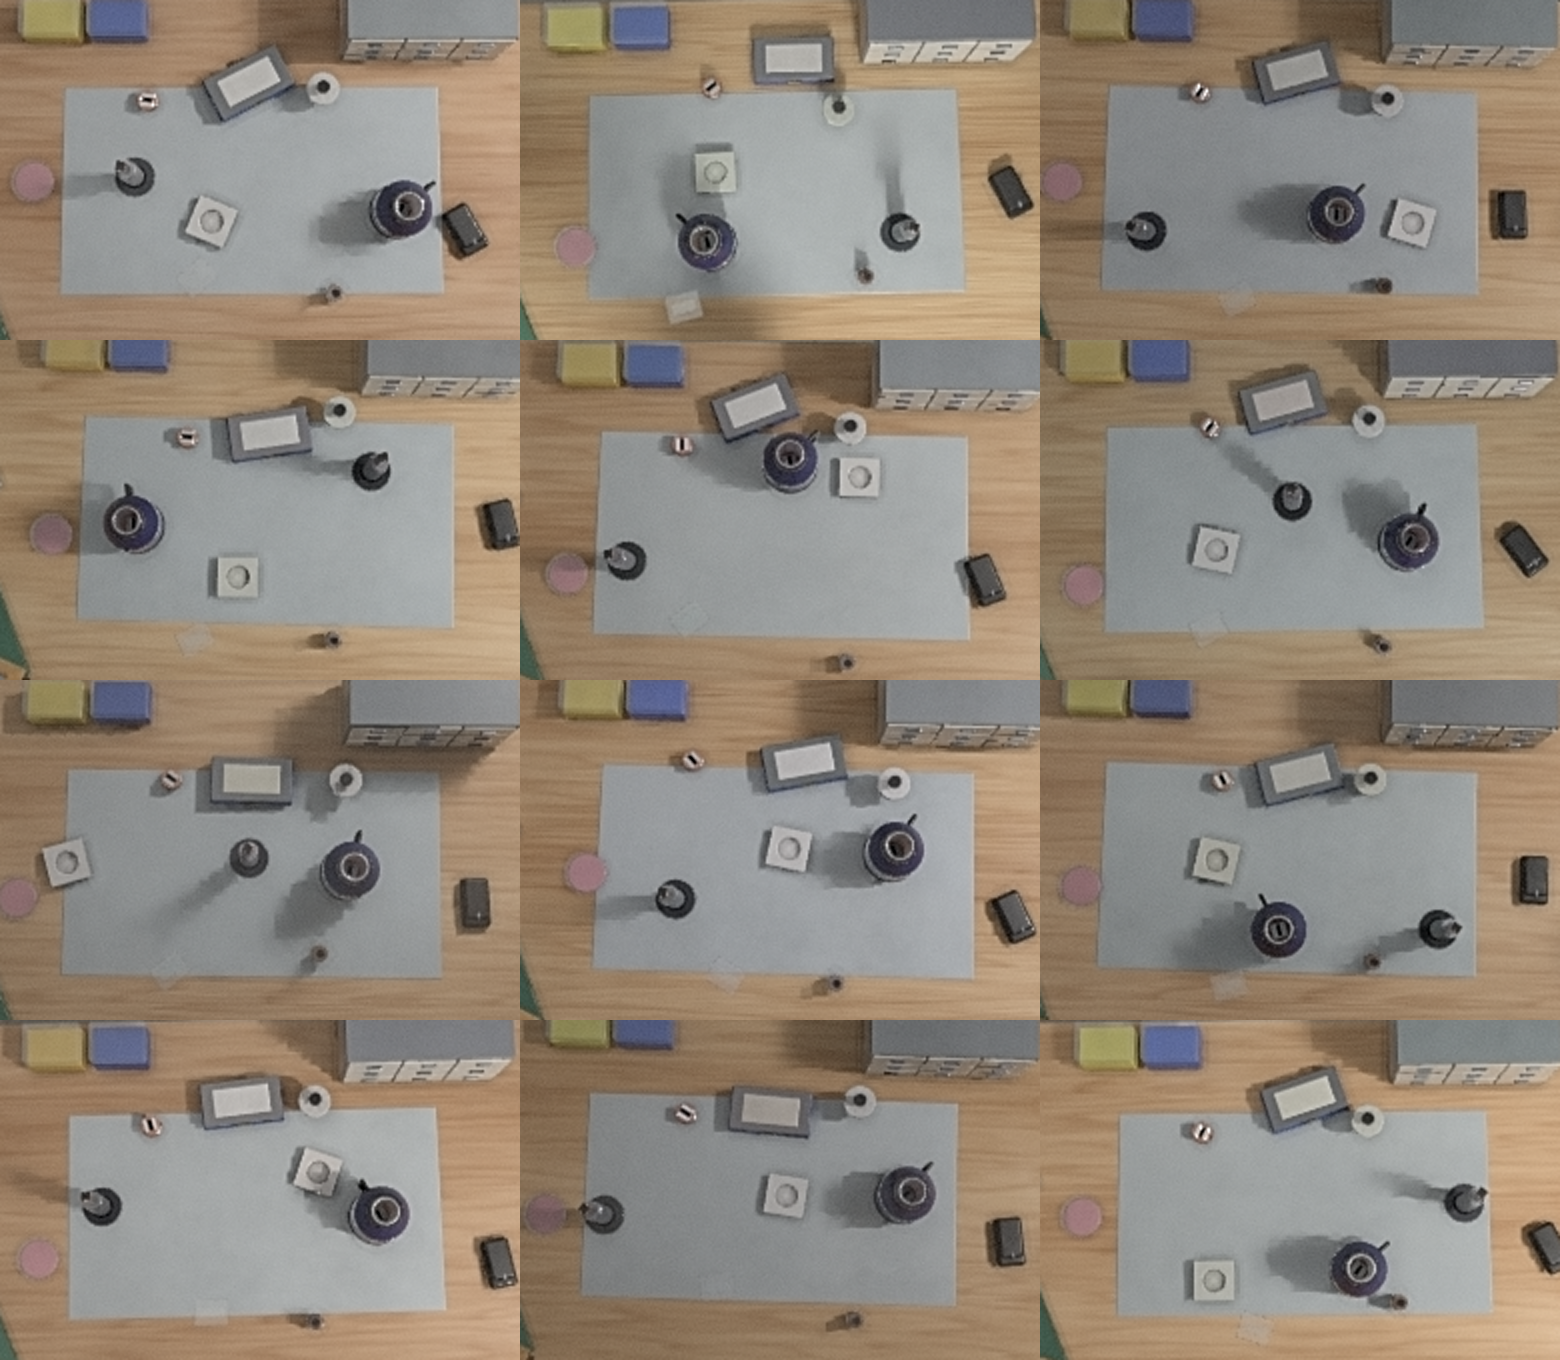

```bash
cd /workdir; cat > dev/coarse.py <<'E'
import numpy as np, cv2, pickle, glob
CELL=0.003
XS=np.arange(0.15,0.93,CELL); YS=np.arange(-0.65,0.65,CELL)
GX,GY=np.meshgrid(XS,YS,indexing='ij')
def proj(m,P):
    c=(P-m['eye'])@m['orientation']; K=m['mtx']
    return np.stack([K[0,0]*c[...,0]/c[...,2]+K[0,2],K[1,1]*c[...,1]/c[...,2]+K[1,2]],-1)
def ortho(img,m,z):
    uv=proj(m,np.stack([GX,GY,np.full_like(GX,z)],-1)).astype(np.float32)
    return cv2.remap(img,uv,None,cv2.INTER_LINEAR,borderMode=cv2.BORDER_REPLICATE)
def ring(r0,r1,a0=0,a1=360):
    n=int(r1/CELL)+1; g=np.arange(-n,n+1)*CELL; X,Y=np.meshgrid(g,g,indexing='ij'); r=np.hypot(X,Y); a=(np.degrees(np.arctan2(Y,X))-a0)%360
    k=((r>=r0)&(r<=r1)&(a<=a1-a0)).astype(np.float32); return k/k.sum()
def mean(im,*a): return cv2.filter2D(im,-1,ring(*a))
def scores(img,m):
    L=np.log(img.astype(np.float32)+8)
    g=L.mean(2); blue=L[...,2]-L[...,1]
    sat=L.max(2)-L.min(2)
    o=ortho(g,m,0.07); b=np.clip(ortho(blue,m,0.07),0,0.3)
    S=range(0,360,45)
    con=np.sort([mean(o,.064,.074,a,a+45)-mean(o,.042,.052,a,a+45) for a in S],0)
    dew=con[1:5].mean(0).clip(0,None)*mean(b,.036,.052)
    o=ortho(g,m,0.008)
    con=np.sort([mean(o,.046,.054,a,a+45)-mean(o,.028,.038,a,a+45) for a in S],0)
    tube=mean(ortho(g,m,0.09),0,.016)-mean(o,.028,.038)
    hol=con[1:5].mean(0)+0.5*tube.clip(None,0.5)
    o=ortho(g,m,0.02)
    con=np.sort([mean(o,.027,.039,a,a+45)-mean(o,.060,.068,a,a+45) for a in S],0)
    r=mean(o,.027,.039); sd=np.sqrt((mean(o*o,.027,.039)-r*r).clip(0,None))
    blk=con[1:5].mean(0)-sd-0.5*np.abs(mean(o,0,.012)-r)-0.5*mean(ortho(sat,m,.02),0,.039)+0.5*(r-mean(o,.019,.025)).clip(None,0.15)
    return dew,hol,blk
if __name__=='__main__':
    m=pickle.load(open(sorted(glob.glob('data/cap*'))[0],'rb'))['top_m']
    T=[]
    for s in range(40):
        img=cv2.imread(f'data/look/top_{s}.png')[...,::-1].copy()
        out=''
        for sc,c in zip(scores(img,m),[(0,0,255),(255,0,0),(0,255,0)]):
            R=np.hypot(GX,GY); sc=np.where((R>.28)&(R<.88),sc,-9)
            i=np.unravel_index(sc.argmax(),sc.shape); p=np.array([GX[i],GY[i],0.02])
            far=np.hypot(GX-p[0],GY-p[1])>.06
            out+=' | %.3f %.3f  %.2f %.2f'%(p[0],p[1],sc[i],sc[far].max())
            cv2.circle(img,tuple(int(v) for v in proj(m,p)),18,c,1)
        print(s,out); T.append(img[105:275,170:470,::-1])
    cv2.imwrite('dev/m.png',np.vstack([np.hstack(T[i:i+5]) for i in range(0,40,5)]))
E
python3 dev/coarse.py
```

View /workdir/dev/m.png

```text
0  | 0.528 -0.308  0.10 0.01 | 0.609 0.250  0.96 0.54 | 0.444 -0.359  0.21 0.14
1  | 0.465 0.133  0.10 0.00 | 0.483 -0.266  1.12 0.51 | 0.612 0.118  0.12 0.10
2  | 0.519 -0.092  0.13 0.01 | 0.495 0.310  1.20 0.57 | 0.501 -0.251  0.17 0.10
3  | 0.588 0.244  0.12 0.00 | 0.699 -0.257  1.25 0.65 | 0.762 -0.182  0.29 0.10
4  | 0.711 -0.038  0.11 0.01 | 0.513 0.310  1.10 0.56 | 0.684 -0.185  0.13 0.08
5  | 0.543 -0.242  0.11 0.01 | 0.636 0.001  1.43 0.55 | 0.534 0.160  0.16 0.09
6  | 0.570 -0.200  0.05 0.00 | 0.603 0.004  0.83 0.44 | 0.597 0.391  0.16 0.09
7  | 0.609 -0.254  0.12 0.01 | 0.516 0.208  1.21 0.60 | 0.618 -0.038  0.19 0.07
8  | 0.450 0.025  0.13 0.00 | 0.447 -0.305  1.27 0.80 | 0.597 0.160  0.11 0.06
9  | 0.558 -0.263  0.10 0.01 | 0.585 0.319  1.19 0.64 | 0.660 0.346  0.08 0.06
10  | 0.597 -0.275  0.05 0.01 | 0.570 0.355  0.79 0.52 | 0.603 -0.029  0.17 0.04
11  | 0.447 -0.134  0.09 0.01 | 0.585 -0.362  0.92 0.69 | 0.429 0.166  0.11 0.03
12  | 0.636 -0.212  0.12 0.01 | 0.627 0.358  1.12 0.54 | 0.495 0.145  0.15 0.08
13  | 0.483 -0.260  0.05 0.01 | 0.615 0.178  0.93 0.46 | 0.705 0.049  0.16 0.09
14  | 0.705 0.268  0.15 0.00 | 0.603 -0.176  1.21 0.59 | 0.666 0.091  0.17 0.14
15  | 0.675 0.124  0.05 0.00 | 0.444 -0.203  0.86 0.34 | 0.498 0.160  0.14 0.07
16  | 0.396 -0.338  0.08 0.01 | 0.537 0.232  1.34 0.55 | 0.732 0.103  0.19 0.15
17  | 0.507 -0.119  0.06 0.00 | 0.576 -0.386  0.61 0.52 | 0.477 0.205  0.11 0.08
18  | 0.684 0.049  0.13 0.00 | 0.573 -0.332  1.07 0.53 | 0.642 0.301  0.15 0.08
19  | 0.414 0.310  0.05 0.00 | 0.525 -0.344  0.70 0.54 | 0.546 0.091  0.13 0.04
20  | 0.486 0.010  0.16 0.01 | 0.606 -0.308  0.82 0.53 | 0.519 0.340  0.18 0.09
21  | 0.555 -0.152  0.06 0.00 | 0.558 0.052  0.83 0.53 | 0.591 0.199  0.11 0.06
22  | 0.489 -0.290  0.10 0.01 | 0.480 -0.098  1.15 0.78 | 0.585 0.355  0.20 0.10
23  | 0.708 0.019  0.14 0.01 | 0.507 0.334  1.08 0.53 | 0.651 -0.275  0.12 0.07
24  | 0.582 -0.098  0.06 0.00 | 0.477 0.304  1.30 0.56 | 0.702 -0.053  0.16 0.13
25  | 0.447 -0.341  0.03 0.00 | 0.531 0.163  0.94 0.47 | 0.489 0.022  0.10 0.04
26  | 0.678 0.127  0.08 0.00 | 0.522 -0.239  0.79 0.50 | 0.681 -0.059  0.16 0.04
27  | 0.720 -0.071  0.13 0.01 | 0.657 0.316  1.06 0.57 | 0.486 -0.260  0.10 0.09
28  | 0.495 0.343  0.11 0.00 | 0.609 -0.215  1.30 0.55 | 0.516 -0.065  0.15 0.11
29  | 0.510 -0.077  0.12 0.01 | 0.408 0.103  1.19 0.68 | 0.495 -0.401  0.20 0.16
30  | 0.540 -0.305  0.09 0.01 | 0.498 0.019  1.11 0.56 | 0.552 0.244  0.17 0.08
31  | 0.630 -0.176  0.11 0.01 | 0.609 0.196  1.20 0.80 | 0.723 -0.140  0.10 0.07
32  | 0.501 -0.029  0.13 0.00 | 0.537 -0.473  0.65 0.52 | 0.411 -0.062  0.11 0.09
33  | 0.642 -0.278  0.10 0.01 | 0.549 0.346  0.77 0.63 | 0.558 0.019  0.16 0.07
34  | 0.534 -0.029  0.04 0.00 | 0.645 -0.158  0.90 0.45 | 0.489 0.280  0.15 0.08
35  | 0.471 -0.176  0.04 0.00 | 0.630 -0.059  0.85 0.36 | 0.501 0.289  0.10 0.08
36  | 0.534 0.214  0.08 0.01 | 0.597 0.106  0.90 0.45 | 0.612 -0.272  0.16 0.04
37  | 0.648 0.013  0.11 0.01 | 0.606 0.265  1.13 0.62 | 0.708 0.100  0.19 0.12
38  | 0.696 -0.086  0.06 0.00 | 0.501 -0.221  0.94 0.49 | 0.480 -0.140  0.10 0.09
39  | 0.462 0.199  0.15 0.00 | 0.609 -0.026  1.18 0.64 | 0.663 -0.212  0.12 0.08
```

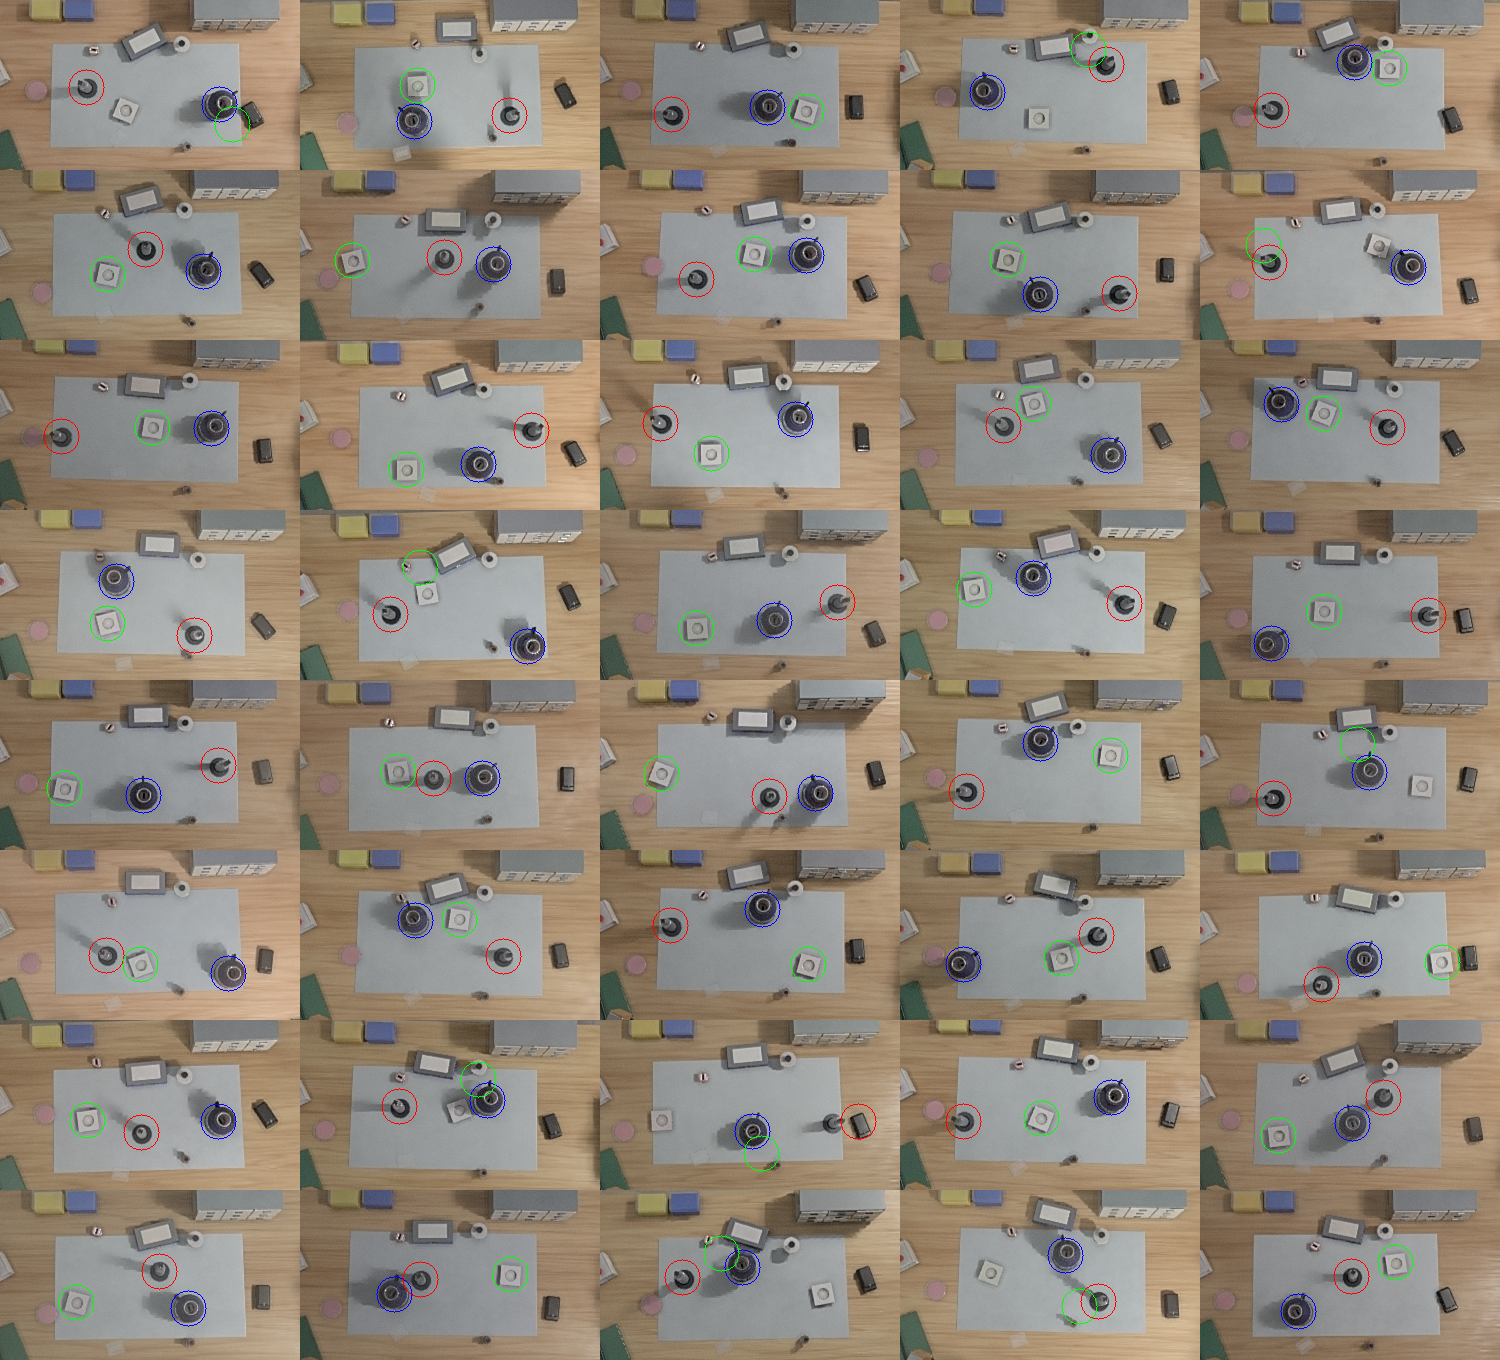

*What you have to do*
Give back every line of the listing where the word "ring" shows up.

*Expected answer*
def ring(r0,r1,a0=0,a1=360):
def mean(im,*a): return cv2.filter2D(im,-1,ring(*a))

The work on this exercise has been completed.